Embora a peça preze pela diversidade, o que o diretor faz questão de reforçar afirmando ter enfrentado os problemas contemporâneos, a nova adaptação não contém mais personagens negros de destaque além de Diva Menner, que interpreta duas personagens –uma mulher de supostos 160 anos, e uma cantora de blues.
Se na versão cinematográfica as acrobacias circenses já impressionam, na adaptação teatral elas ganham um requinte de adrenalina, tanto para o público quanto -e principalmente- para o elenco. É o que diz Murilo Rosa, que em dado momento atravessa o palco numa corda-bamba sem apoios.
“Foi uma loucura completa. No circo, esse tipo de número tem seus especialistas, que se dedicam àquilo por anos. Para aprendê-los, tivemos a ajuda de artistas de circo que foram integrados ao elenco. Ainda assim foi muito difícil e arriscado”, diz o ator.
As dificuldades para o elenco, no entanto, vão além das acrobacias. Para Giulia Nadruz, que interpreta Jenny Lind, uma cantora lírica sueca integrada por Barnum em sua trupe, aprender a língua materna da personagem foi especialmente desafiador.
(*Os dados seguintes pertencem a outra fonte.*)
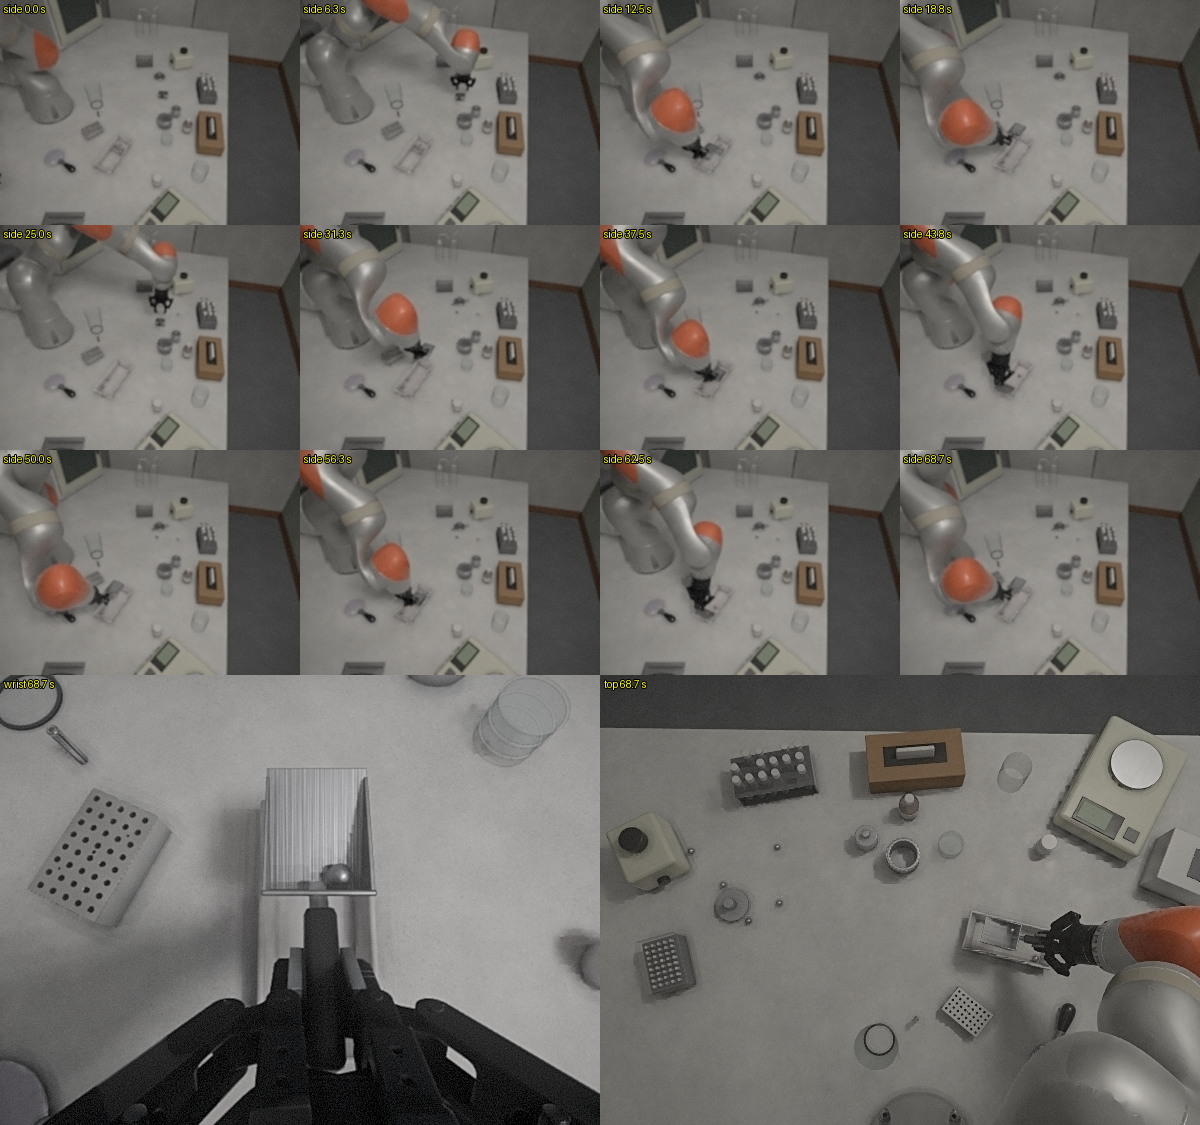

Sem jamais ter tido contato com a língua antes, a atriz canta metade de um solo em sueco.
“Eu fui atrás de aulas particulares para entender exatamente como era a pronúncia correta das palavras. Como na peça a personagem aprende português, eu faço um degradê, com um sotaque mais forte nas primeiras cenas, suavizando aos poucos.”
Charity, a mulher de Barnum que vê o marido se envolver com Lind, ganha vida no corpo de Kiara Sasso. Ela ressalta como os ensaios foram prejudicados pelos cuidados impostos pela pandemia, numa rotina que incluía a realização de testes duas vezes por semana.
“Foi um grande desafio ensaiar com a máscara. Não só por não conseguirmos nos escutar tão bem, mas também por não poder ver as expressões das pessoas. Está sendo um bálsamo poder vir fazer a cena sem máscara”, ela afirma, sem deixar de criticar o negacionismo. “É muito chocante a quantidade de pessoas que nós perdemos e que ainda existem pessoas negando o que está acontecendo.”
Em contraponto à atmosfera mórbida que a pandemia impôs à realidade brasileira, Barchilon aposta num tom otimista. Ele destaca que cores vibrantes como o vermelho e o amarelo predominam na encenação, a fim de agregar vitalidade ao ambiente. “Acho que o brasileiro precisa disso agora. A gente precisa de arte, cultura, vida. Meu propósito como diretor é poder trazer um espetáculo com alegria”, ele diz, imaginando que o público sairá do teatro maravilhado e, de preferência, respirando fundo.